Since it was late and the 3rd sat protected under Mama, I left everything as it was. It would dry out and not be molested by the big birds and no 4 would be out, hopefully, in the morning. It looked weak and rather miserable and I steeled myself to the knowledge that this one might not make it at all.

But the morning came and no. 3 was binking around Mama, chirping at me and interested in everything. Mama was in no mood to be fooled around with but I got her shift enough to see no. 4 still there in an ever-encreasingly crushed egg. What to do. What to do. Wait n see. I removed no. 3 so Mama would presumably quit shifting so much.

By 2ish pm I decided to take matters into my own hand. The little thing was completely surrounded by an egg that had been crushed and a membrane that was drying out and smothering it.

I know I shouldn't interfere but it looked like it was trying but needed help! So I quickly removed it to a shoebox with sawdust in it for warmth and hurried back to the bathroom where the others are living in a large cage.




Would YOU be able to just turn away? Well, neither could I so I sat there for several hours and "helped" it get loosened from the drying membrane and one foot released and started kicking. And I waited.
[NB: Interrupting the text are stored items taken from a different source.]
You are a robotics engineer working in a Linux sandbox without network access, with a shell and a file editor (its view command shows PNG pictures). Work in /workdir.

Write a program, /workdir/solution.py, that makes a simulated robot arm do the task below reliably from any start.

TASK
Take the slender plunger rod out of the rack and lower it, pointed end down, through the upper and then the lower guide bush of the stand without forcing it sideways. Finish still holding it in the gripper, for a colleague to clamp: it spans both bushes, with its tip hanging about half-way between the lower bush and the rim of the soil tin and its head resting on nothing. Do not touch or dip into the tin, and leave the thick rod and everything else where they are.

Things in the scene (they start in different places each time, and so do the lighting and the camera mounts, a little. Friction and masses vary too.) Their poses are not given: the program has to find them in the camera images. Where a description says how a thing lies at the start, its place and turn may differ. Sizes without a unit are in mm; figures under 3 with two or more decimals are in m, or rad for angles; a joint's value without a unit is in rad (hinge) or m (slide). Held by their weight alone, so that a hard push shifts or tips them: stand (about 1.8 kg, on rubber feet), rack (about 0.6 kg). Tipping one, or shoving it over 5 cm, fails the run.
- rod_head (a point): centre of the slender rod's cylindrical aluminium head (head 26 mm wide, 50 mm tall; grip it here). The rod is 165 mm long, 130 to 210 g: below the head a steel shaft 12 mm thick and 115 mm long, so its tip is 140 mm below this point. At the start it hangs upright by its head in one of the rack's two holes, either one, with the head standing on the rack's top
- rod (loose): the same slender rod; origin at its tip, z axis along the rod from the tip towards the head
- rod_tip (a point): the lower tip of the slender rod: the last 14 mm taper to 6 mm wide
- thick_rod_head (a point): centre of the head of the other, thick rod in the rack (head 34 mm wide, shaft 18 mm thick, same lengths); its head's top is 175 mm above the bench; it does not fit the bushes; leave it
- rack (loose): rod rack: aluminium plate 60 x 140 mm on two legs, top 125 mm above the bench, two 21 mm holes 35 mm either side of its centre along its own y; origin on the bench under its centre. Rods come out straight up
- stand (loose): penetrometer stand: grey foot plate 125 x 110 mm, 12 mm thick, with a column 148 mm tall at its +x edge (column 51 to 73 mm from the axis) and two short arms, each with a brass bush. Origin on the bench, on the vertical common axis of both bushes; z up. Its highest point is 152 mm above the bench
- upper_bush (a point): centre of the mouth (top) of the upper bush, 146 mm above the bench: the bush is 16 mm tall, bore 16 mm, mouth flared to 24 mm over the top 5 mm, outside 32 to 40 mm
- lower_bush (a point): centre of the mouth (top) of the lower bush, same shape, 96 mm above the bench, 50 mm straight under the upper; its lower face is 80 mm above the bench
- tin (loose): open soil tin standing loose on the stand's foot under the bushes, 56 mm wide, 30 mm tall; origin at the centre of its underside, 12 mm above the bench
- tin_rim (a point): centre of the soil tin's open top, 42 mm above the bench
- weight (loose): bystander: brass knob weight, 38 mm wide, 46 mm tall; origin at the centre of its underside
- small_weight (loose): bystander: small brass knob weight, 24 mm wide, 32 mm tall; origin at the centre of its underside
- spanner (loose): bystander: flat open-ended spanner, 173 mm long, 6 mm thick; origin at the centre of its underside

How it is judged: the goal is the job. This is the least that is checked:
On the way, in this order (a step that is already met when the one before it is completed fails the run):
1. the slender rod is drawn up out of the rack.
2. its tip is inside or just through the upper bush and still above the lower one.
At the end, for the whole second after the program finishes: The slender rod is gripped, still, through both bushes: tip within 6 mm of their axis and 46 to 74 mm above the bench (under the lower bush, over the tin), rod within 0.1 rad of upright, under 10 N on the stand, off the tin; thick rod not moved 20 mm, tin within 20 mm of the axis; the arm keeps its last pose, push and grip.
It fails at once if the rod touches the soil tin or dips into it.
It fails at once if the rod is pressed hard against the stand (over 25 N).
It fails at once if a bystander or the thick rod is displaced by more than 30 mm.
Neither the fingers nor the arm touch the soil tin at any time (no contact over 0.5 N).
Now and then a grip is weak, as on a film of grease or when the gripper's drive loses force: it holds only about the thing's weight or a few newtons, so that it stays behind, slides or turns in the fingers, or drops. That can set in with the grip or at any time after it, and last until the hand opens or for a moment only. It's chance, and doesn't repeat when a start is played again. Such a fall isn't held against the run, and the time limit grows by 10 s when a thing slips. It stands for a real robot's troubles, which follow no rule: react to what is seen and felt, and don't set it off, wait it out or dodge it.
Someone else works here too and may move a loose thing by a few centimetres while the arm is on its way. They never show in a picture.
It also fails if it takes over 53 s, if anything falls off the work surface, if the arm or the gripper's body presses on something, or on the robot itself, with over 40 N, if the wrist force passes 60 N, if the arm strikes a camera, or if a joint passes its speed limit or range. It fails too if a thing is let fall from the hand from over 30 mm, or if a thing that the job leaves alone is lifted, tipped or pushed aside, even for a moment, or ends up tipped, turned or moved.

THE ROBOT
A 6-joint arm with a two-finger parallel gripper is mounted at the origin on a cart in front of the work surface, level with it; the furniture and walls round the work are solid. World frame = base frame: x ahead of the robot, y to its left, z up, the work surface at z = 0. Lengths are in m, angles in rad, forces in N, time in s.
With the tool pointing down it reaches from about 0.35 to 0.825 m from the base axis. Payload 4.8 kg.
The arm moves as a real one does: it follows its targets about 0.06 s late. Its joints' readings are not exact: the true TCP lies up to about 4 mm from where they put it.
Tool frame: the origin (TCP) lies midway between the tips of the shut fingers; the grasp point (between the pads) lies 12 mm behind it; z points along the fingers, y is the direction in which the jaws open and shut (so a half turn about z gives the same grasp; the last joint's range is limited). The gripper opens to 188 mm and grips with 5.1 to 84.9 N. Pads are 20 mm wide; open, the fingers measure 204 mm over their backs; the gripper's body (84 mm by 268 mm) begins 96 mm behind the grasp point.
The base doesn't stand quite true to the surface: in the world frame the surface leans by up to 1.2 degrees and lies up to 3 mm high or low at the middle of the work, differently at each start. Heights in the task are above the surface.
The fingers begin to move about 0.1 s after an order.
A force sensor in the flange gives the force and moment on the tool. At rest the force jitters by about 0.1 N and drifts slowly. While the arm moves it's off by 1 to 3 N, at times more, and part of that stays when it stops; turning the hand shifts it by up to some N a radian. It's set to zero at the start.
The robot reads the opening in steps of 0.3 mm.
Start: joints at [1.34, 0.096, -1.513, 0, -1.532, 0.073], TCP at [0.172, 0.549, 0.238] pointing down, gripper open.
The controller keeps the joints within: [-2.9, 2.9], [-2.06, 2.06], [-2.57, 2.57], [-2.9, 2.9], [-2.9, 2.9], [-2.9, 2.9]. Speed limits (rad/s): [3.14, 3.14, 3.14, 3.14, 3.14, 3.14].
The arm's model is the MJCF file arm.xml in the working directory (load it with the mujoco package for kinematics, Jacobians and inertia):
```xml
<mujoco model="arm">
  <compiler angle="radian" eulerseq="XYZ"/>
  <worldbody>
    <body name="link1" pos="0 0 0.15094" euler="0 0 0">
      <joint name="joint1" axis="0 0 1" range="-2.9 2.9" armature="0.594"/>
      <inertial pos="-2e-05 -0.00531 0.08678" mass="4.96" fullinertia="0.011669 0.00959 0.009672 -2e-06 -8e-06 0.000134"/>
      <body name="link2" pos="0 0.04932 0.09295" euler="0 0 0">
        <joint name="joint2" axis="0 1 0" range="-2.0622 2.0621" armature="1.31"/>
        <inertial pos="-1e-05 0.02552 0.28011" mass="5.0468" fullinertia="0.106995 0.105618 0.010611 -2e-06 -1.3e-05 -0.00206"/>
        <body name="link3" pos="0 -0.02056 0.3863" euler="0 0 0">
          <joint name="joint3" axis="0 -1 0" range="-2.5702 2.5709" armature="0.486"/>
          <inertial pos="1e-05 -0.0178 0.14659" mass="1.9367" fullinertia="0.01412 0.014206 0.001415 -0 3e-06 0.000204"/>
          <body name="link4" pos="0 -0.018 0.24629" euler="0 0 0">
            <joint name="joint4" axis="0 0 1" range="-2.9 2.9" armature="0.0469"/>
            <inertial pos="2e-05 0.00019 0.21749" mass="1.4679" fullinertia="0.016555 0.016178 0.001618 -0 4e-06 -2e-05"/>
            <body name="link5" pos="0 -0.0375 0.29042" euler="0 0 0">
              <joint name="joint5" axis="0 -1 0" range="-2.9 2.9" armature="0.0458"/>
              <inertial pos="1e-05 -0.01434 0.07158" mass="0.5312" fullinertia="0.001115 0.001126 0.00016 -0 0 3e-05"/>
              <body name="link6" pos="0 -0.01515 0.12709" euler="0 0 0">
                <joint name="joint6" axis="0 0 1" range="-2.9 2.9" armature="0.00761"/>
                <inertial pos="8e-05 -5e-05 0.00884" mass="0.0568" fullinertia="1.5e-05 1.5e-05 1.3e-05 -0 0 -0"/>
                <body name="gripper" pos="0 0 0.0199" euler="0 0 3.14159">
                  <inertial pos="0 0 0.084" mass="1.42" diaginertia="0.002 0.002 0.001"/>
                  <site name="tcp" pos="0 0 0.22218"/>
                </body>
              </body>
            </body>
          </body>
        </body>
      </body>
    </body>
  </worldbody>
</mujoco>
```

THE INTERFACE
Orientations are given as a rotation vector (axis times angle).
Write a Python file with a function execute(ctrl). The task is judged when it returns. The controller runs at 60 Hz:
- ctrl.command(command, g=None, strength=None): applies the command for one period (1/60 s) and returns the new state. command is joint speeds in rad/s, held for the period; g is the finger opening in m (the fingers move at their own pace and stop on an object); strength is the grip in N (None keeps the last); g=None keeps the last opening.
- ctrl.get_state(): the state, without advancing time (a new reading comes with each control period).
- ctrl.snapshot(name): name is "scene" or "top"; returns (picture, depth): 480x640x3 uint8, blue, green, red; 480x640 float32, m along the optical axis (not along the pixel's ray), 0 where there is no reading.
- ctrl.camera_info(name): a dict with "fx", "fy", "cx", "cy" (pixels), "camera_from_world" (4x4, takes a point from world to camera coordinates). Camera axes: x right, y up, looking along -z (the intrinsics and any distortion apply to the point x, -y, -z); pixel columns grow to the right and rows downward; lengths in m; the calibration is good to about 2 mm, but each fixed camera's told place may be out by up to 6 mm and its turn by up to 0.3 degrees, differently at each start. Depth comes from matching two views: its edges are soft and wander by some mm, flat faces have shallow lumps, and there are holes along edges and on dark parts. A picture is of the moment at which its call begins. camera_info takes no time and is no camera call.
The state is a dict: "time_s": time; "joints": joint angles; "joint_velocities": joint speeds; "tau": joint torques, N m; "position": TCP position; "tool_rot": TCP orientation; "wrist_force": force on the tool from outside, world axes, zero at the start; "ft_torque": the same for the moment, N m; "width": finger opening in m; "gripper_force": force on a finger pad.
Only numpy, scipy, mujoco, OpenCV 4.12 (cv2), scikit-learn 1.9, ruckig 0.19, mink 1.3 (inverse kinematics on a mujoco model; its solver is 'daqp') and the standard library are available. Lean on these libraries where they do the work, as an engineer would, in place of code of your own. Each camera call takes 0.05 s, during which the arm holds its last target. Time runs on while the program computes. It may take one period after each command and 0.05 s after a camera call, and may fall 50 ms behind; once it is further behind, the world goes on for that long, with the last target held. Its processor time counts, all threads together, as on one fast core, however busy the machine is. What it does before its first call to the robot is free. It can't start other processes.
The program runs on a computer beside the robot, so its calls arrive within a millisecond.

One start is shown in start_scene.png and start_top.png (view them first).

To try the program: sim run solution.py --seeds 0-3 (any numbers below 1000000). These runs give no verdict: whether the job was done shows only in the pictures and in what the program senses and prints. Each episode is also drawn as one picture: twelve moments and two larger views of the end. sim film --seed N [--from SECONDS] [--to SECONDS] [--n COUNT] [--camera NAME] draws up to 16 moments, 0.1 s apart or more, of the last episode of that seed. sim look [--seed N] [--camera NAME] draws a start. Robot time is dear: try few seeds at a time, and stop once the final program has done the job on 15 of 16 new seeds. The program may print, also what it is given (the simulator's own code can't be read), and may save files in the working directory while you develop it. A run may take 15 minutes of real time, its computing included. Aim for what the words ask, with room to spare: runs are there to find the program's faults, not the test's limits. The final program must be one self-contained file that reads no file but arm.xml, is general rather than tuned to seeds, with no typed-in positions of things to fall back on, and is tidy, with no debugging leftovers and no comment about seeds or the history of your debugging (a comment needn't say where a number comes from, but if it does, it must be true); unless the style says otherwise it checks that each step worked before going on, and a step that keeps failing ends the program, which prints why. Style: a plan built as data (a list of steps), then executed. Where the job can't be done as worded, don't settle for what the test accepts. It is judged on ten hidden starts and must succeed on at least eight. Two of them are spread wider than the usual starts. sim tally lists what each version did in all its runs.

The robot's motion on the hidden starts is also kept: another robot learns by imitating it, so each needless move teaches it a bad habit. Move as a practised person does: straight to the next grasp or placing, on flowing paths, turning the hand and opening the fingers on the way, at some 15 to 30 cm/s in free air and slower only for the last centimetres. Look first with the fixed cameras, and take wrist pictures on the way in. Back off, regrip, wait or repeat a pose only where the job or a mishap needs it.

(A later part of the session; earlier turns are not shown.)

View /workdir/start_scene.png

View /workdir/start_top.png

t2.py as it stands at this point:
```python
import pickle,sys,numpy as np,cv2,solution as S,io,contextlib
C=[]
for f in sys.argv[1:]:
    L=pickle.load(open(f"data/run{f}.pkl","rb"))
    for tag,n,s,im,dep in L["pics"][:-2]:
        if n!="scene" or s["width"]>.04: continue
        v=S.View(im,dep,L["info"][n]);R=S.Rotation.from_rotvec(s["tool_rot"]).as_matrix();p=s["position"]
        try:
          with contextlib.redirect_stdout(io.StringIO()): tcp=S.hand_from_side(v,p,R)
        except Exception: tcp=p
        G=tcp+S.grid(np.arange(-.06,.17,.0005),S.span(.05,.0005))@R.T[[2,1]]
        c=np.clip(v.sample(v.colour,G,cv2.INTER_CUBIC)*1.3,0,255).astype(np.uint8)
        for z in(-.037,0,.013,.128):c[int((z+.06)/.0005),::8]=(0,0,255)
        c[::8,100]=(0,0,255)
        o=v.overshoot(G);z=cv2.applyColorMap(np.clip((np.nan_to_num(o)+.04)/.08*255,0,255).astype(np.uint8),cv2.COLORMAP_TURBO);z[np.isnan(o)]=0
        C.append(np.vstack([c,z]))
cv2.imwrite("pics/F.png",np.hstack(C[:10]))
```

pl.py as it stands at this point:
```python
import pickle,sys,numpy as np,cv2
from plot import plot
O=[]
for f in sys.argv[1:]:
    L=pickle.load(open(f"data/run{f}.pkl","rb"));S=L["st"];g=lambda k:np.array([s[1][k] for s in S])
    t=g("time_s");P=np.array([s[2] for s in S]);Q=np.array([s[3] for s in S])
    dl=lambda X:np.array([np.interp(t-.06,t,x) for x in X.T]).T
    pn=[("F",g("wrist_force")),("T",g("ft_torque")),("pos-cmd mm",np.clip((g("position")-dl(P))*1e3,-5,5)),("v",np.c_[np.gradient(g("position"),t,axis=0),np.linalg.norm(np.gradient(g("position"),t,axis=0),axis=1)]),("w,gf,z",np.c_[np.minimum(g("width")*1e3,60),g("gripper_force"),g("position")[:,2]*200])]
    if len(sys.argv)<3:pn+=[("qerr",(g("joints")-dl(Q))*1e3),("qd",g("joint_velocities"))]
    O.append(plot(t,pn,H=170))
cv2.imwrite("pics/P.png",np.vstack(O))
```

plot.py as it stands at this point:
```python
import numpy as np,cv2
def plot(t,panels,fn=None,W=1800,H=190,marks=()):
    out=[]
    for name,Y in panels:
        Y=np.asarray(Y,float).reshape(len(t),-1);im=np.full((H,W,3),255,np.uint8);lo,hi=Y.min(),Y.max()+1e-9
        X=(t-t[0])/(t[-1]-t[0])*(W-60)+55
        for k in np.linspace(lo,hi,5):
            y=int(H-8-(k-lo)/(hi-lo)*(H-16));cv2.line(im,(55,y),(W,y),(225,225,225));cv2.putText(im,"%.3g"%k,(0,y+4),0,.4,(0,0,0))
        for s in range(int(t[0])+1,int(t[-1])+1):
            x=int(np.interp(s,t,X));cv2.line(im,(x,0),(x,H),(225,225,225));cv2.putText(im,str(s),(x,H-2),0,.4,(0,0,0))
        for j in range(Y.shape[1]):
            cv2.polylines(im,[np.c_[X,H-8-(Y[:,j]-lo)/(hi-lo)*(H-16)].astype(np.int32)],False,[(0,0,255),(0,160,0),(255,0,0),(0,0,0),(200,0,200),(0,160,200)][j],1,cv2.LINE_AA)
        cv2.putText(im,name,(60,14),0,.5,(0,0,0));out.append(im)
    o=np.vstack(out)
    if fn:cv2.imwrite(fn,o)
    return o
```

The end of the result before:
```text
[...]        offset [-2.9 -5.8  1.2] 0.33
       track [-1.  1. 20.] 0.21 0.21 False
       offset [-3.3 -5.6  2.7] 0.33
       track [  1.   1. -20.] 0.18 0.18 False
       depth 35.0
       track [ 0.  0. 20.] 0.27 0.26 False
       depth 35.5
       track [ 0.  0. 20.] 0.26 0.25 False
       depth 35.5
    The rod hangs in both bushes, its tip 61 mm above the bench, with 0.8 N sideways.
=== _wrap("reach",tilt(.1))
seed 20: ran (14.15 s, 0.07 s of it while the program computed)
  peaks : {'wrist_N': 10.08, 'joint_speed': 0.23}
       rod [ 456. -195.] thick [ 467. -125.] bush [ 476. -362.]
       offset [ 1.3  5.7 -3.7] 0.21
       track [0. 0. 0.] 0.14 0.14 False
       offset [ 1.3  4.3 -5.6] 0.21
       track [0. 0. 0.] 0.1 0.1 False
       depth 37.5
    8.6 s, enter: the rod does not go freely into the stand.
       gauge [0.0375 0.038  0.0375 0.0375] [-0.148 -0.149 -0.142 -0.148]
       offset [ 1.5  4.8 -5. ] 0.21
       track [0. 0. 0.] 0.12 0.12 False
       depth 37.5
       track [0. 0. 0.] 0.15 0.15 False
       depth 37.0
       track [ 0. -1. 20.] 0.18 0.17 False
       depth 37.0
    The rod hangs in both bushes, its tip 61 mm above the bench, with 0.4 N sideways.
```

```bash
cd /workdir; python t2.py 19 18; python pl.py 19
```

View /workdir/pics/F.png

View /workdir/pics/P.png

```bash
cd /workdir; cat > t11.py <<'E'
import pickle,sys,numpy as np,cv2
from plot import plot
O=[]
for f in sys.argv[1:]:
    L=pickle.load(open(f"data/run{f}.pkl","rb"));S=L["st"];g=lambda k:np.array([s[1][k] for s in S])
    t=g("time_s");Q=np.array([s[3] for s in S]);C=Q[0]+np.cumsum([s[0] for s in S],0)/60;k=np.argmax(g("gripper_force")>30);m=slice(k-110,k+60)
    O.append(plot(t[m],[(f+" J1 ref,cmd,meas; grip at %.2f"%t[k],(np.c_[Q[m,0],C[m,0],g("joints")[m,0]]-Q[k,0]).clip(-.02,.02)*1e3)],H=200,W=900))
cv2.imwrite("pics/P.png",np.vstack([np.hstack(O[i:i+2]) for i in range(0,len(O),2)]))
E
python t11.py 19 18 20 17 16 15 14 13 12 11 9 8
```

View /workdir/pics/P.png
I was so tired from not getting good sleep for several nights in a row. Waking at 3 am makes 3 pm seem like bedtime. So I left it and took a nap. When I returned an hour and a half later, it looked like progress was being made.

So now I put it in the palm of one hand and began wetting the membrane with warm water and easing it off the dried feathers.

This went on for an hour or so when I realized the membrane that was still attached at the navel (yeah, chickens have a navel!) (who knew?) so it was still soaking in al the remaining blood and nutrients from the yolk sack!!!!! Yea!!!! I put it down around 6 to think about dinner.

When I returned an hour later, it had completely separated itself naturally from the sack and was kicking gently against the sawdust and fluffing out its feathers. At this point in time, I felt better about its chances of survival.

By the time 10 pm got there, I was more than ready for bed and checked on her (I am going with her from here on out) and found her fluffing nicely and gave her water on her beak. I put the whole shoebox in the cage to keep her safe during the night but separated from the others. No. 1 keeps trying to "fly" but still can't get as high as the top of the shoe box so I figured they would not bash into her.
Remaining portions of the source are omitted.